Documentation | Build Status | JOSS paper |
---|---|---|
Building blocks for invertible neural networks in the Julia programming language.
- Memory efficient building blocks for invertible neural networks
- Hand-derived gradients, Jacobians
$J$ , and$\log |J|$ - Flux integration
- Support for Zygote and ChainRules
- GPU support
- Includes various examples of invertible neural networks, normalizing flows, variational inference, and uncertainty quantification
InvertibleNetworks is registered and can be added like any standard Julia package with the command:
] add InvertibleNetworks
Due to its memory scaling InvertibleNetworks.jl, has been particularily successful at Bayesian posterior sampling with simulation-based inference. To get started with this application refer to a simple example (Conditional sampling for MNSIT inpainting) but feel free to modify this script for your application and please reach out to us for help.
-
1x1 Convolutions using Householder transformations (example)
-
Residual block (example)
-
Invertible coupling layer from Dinh et al. (2017) (example)
-
Invertible hyperbolic layer from Lensink et al. (2019) (example)
-
Invertible coupling layer from Putzky and Welling (2019) (example)
-
Invertible recursive coupling layer HINT from Kruse et al. (2020) (example)
-
Activation normalization (Kingma and Dhariwal, 2018) (example)
-
Various activation functions (Sigmoid, ReLU, leaky ReLU, GaLU)
-
Objective and misfit functions (mean squared error, log-likelihood)
-
Dimensionality manipulation: squeeze/unsqueeze (column, patch, checkerboard), split/cat
-
Squeeze/unsqueeze using the wavelet transform
-
Invertible recurrent inference machines (Putzky and Welling, 2019) (generic example)
-
Generative models with maximum likelihood via the change of variable formula (example)
-
Glow: Generative flow with invertible 1x1 convolutions (Kingma and Dhariwal, 2018) (generic example, source)

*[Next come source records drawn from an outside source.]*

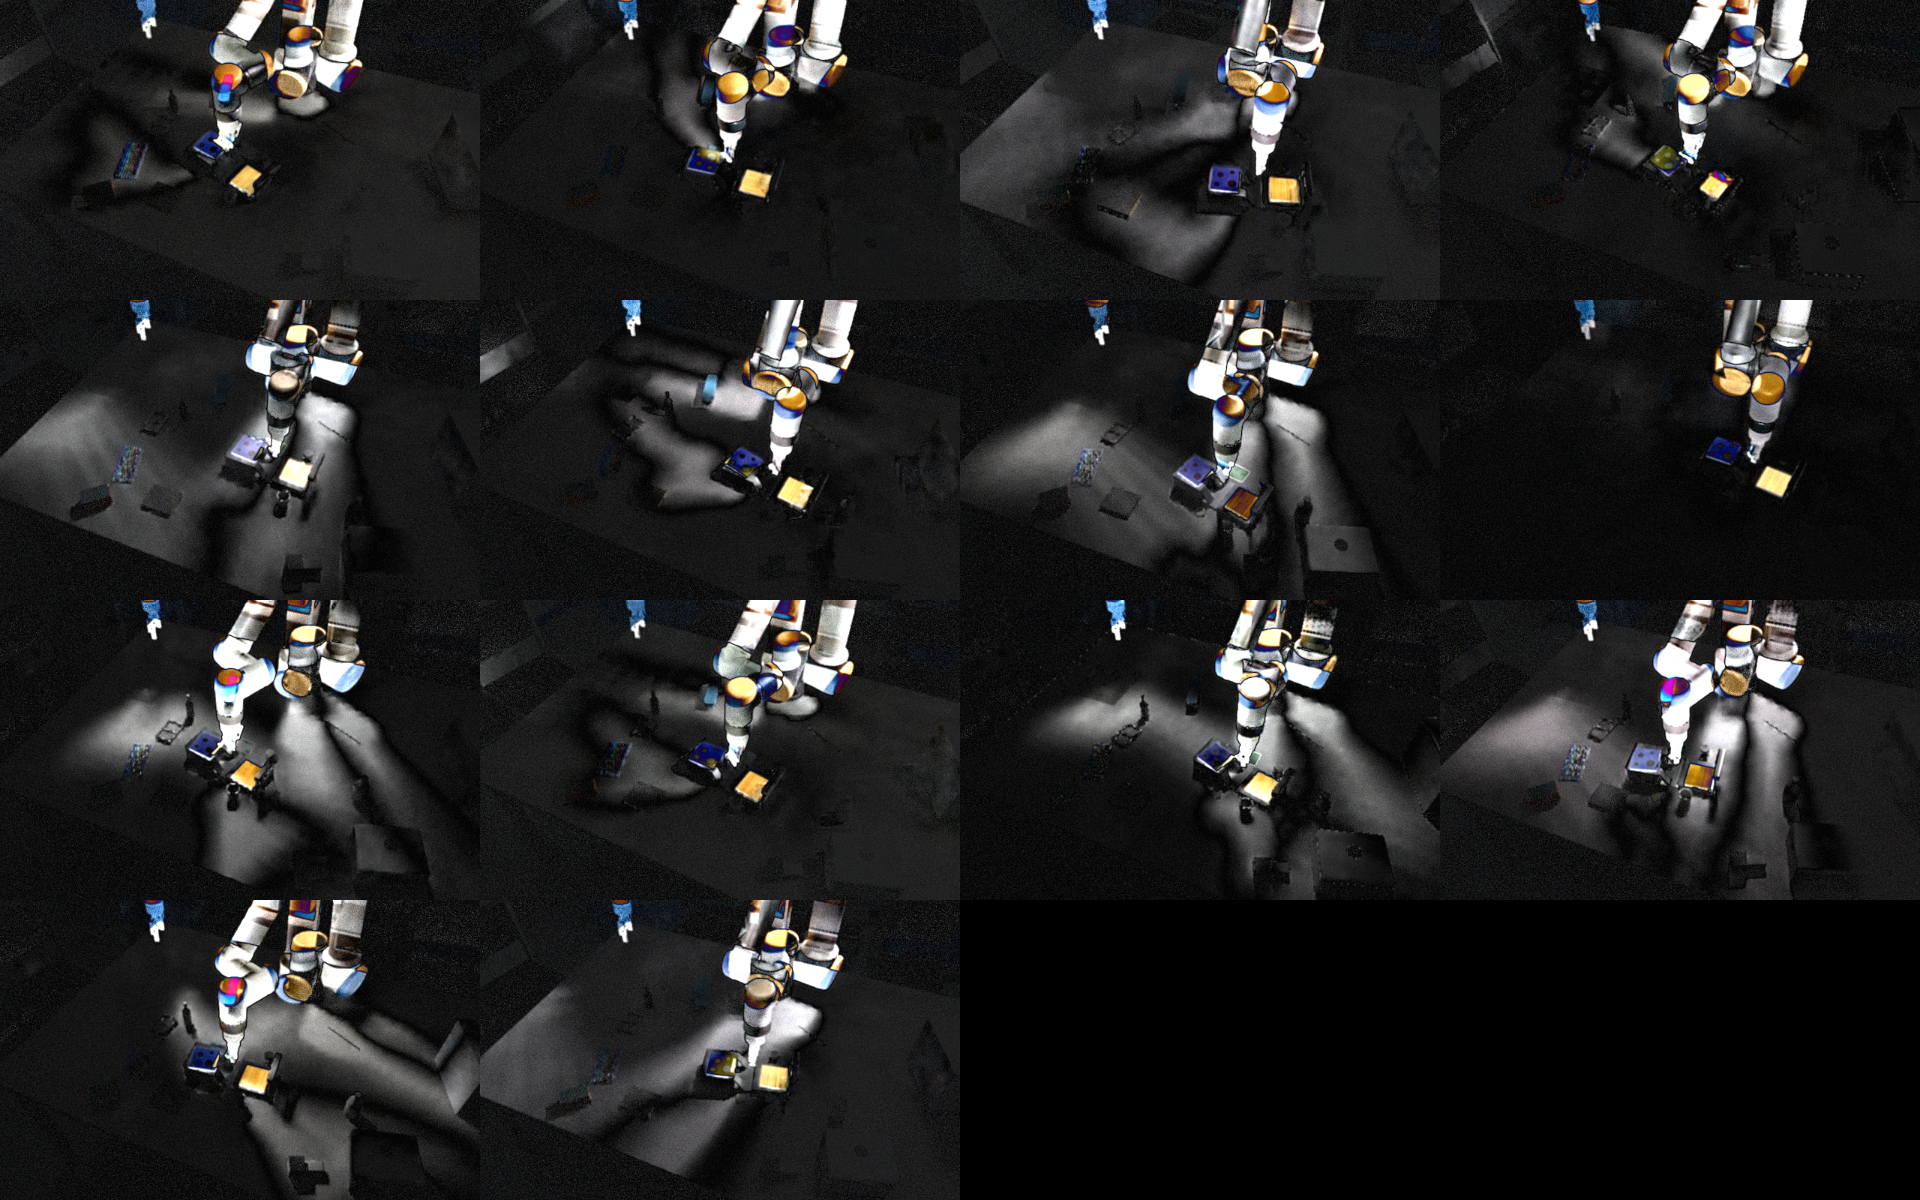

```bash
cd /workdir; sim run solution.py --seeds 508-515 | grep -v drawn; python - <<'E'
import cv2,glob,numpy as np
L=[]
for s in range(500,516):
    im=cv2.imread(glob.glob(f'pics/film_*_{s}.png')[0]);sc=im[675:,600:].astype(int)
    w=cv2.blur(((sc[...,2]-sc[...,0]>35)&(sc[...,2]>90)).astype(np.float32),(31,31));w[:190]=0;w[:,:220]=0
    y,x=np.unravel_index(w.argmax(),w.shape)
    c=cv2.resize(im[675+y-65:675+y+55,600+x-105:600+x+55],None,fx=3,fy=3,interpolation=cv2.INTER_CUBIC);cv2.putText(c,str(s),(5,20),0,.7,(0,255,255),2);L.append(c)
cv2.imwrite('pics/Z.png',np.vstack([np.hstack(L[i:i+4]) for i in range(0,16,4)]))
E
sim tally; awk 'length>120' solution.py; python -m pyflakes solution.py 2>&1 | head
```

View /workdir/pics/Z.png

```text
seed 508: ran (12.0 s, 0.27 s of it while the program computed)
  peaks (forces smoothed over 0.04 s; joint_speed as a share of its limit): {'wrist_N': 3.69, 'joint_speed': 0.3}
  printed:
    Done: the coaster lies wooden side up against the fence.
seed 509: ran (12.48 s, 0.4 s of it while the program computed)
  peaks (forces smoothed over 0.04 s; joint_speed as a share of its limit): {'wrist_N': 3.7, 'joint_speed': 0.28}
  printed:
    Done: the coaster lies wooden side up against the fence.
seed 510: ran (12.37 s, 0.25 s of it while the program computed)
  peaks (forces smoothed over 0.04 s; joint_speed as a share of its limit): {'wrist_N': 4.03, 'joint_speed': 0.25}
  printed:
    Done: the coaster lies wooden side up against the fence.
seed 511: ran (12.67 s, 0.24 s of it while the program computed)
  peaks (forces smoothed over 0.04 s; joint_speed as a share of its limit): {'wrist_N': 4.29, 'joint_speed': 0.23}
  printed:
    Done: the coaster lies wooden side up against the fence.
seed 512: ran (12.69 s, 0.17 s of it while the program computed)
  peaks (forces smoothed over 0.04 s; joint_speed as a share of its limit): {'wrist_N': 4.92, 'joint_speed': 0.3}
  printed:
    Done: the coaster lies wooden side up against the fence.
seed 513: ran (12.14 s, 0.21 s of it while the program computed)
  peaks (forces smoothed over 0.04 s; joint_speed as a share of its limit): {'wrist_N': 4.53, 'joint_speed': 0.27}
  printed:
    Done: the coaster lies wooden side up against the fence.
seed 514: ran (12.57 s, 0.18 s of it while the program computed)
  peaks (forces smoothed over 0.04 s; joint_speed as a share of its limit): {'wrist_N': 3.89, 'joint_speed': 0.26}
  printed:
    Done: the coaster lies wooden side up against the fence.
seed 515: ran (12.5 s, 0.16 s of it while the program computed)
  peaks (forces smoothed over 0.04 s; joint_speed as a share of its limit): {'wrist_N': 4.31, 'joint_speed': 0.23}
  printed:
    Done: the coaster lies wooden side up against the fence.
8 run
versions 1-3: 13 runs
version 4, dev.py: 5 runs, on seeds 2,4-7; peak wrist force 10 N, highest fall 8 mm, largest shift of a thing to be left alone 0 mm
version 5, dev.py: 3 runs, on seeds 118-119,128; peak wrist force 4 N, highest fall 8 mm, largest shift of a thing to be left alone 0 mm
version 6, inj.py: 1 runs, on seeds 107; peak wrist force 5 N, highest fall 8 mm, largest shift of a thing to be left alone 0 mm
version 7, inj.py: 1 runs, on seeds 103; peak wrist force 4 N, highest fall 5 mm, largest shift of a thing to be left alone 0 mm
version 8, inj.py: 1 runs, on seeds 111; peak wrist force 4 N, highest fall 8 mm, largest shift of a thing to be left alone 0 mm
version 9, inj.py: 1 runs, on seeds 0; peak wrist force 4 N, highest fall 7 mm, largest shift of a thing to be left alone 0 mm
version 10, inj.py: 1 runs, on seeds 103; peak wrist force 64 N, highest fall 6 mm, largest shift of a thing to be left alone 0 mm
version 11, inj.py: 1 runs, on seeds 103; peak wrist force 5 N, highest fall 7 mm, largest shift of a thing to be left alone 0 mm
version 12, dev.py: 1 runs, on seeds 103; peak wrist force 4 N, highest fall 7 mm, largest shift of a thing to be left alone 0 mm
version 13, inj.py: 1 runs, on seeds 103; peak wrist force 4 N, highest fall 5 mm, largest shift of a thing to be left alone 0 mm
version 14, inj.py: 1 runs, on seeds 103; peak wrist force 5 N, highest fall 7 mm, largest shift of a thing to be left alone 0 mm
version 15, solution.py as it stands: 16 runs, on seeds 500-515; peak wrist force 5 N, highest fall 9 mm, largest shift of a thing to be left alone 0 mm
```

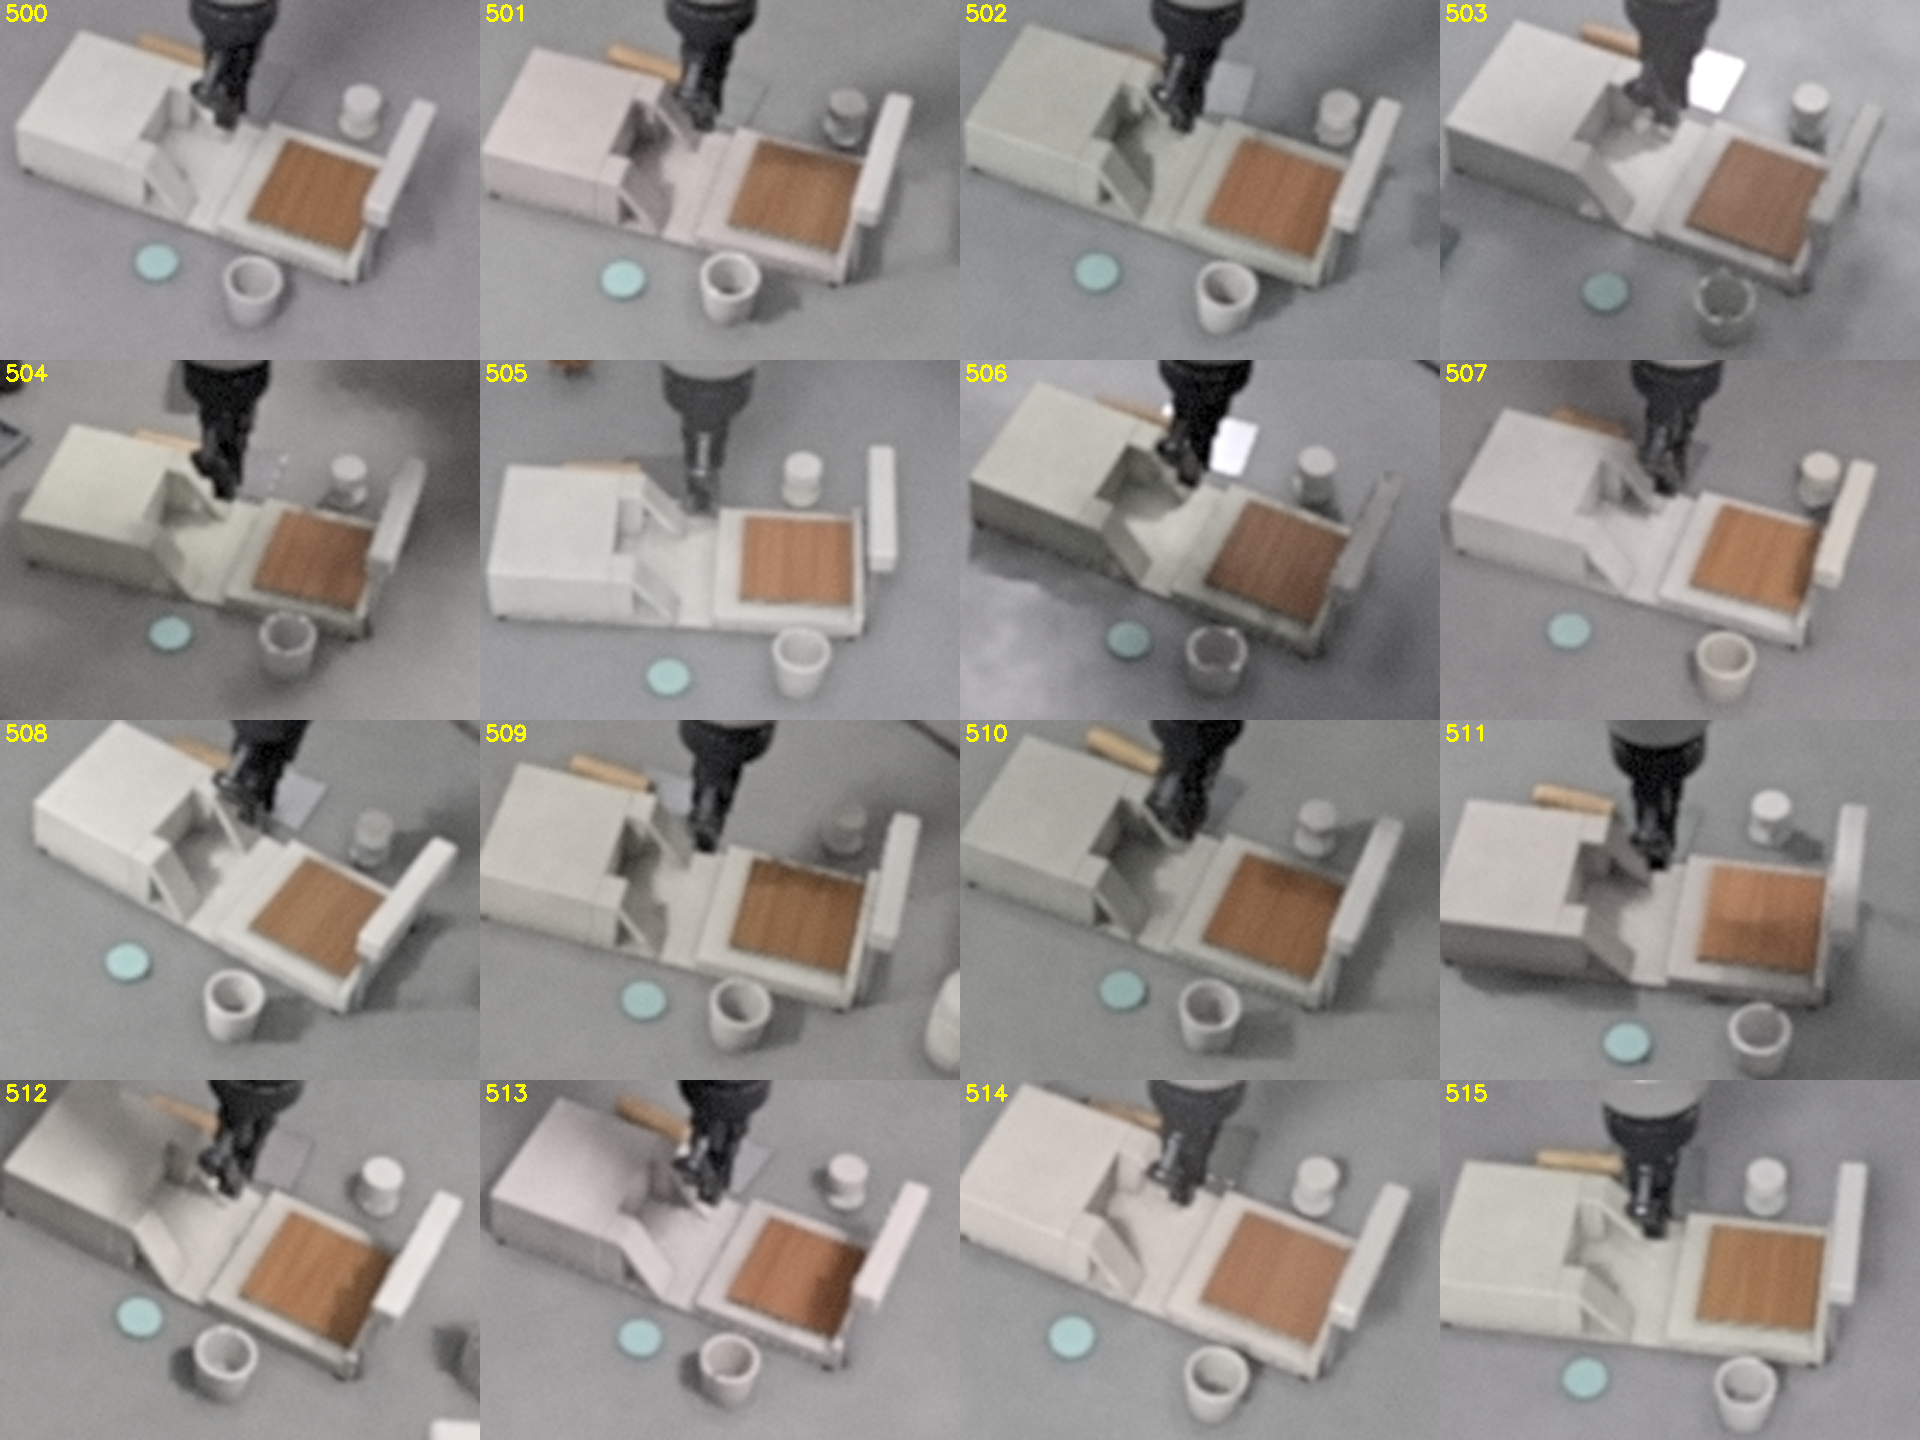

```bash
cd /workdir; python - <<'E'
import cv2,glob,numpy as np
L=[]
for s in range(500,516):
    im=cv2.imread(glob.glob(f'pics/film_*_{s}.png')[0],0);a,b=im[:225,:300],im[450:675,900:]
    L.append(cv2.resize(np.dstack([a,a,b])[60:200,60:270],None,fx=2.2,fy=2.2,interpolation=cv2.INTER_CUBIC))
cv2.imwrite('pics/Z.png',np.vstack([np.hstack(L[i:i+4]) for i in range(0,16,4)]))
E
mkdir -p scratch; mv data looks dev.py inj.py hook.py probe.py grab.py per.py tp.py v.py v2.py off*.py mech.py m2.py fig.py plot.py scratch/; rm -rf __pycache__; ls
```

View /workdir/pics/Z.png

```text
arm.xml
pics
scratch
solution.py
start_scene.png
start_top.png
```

GPU support is supported via Flux/CuArray. To use the GPU, move the input and the network layer to GPU via |> gpu
using InvertibleNetworks, Flux
# Input
nx = 64
ny = 64
k = 10
batchsize = 4
# Input image: nx x ny x k x batchsize
X = randn(Float32, nx, ny, k, batchsize) |> gpu
# Activation normalization
AN = ActNorm(k; logdet=true) |> gpu
# Test invertibility
Y_, logdet = AN.forward(X)
If you use InvertibleNetworks.jl in your research, we would be grateful if you cite us with the following bibtex:
@article{Orozco2024, doi = {10.21105/joss.06554}, url = {https://doi.org/10.21105/joss.06554}, year = {2024}, publisher = {The Open Journal}, volume = {9}, number = {99}, pages = {6554}, author = {Rafael Orozco and Philipp Witte and Mathias Louboutin and Ali Siahkoohi and Gabrio Rizzuti and Bas Peters and Felix J. Herrmann}, title = {InvertibleNetworks.jl: A Julia package for scalable normalizing flows}, journal = {Journal of Open Source Software} }
The following publications use InvertibleNetworks.jl:
-
"Reliable amortized variational inference with physics-based latent distribution correction"
- paper: https://arxiv.org/abs/2207.11640
- presentation
- code: ReliableAVI.jl
-
"Learning by example: fast reliability-aware seismic imaging with normalizing flows"
-
- paper
- code: WavefieldRecoveryUQ.jl
-
"Preconditioned training of normalizing flows for variational inference in inverse problems"
-
"Generalized Minkowski sets for the regularization of inverse problems"
We welcome contributions and bug reports! Please see CONTRIBUTING.md for guidance.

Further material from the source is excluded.